US Business Coalition Wants Congress to End Embargo on Cuba

Mercado-2-(2)
Havana market stall. Foto: Juan Suarez

HAVANA TIMES – A coalition of US agribusiness interests and legislators will present their campaign to life the US embargo on Cuba today at the National Press Club in Washington D.C.

The following is a press release from the newly formed agricultural coalition:

U.S. Agricultural coalition launches push to lift Cuban embargo

Washington, D.C. – More than 30 prominent U.S. food and agriculture companies and associations have formed a coalition that seeks the end of the U.S. embargo on Cuba and to advance trade relations between both nations. The U.S. Agriculture Coalition for Cuba (USACC), founded in early 2014, is united around the opportunity presented by a deeper U.S.-Cuba relationship and committed to ending the embargo and allowing open trade and investment to occur.

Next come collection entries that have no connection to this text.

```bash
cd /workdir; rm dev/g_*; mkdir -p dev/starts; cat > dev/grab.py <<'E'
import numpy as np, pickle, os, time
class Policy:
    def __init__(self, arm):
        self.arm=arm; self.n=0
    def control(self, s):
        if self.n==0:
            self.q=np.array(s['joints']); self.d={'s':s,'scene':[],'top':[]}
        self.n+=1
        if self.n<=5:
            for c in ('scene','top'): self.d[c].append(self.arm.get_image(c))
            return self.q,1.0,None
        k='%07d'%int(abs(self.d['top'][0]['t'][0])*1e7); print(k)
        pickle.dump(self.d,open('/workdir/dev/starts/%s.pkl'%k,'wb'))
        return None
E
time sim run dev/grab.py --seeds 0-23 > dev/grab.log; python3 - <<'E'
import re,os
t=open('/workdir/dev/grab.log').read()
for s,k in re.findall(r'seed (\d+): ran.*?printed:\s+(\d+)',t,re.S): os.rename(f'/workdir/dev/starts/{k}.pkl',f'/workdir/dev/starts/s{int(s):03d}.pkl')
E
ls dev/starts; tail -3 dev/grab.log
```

What: Public Launch of the U.S. Agriculture Coalition for Cuba (USACC)

Tim Vilsack
Tim Vilsack

Featuring: The Honorable Tom Vilsack, U.S. Secretary Agriculture (confirmed)
The Honorable Jay Nixon, Governor of Missouri (confirmed)
The Honorable Amy Klobuchar, U.S. Senate (confirmed)
The Honorable Jerry Moran, U.S. Senate (invited)
The Honorable Sam Farr, U.S. House of Representatives (confirmed)
The Honorable Kevin Cramer, U.S. House of Representatives (confirmed)
The Honorable Rodney Davis, U.S. House of Representatives (confirmed)

When: Thursday, January 8, 2015
2:00 p.m. to 3:30 p.m.

Where: National Press Club
529 14th St. NW, 13th Floor
Washington, DC 20045

USACC Members: American Farm Bureau Federation, American Soybean Association, Corn Refiners Association, Illinois Cuba Working Group, Illinois Soybean Growers, Illinois Farm Bureau, International Dairy Foods Association, National Association of State Departments of Agriculture, National Association of Wheat Growers, National Barley Growers Association, National Chicken Council, National Corn Growers Association, National Council of Farmer Cooperatives, National Farmers Union, National Grain and Feed Association, National Sorghum Producers, National Milk Producers Federation, National Oilseed Processors Association, National Turkey Federation, North American Export Grain Association, North American Meat Institute, Soyfoods Association of North America, United Soybean Export Council, US Canola Association, US Dairy Export Council, US Dry Bean Council, US Wheat Associates, USA Rice Federation, Chicago Foods International, Cargill and CoBank.


5 thoughts on “US Business Coalition Wants Congress to End Embargo on Cuba

  • I’m surprised at you Circles. …Right or wrong, he is only expressing his opinion.

  • Mr. know-it-all. Let the US corprations speak for themselves they probably know their business better than someone with nothing to do with the trade. Otherwise the only conclusion is that Griffin knows all and the dozens of corporate and business CEOs demanding open trade with Cuba are all dupes.

  • US agricultural producers are already allowed to sell food to Cuba. They don’t need the embargo to be dropped to continue selling to Cuba. So what is the point of their campaign?

    Is it to get rid of the current US ban on selling to Cuba on credit? Currently, the Cuban government must pay cash for US food purchases. If the US companies are allowed to sell food to Cuba on credit, the Cubans will do what they have long done to European and Canadian suppliers: run up their tab, stretch out their payments, and eventually default on their debt.

    Do these US companies really want to lose money on a proven bad credit risk?

  • Again….what is your “point”

  • President Calvin Coolidge, in 1925, said “the business of American is business”. It should come as no surprise to anyone who understands the nature of US economic prowess is that business is amoral, neither good or bad, only profitable or non-profitable. These agricultural organizations are paid to find new markets for their member businesses or expand existing ones. They would open negotiations with the Devil himself if there was money to be made. By no means are these agricultural concerns interested in giving food to Cuba for free or at a loss of profit. Cuba is pressed to spend almost $2 billion this year to provide 80% of the food that Cubans consume. That $2 billion is a drop in the bucket for this coalition. Nonetheless, it is a new market for American producers and therefore worth chasing. I just don’t see these groups putting too much effort in trying to selling cornflakes to Cuba. Time will tell.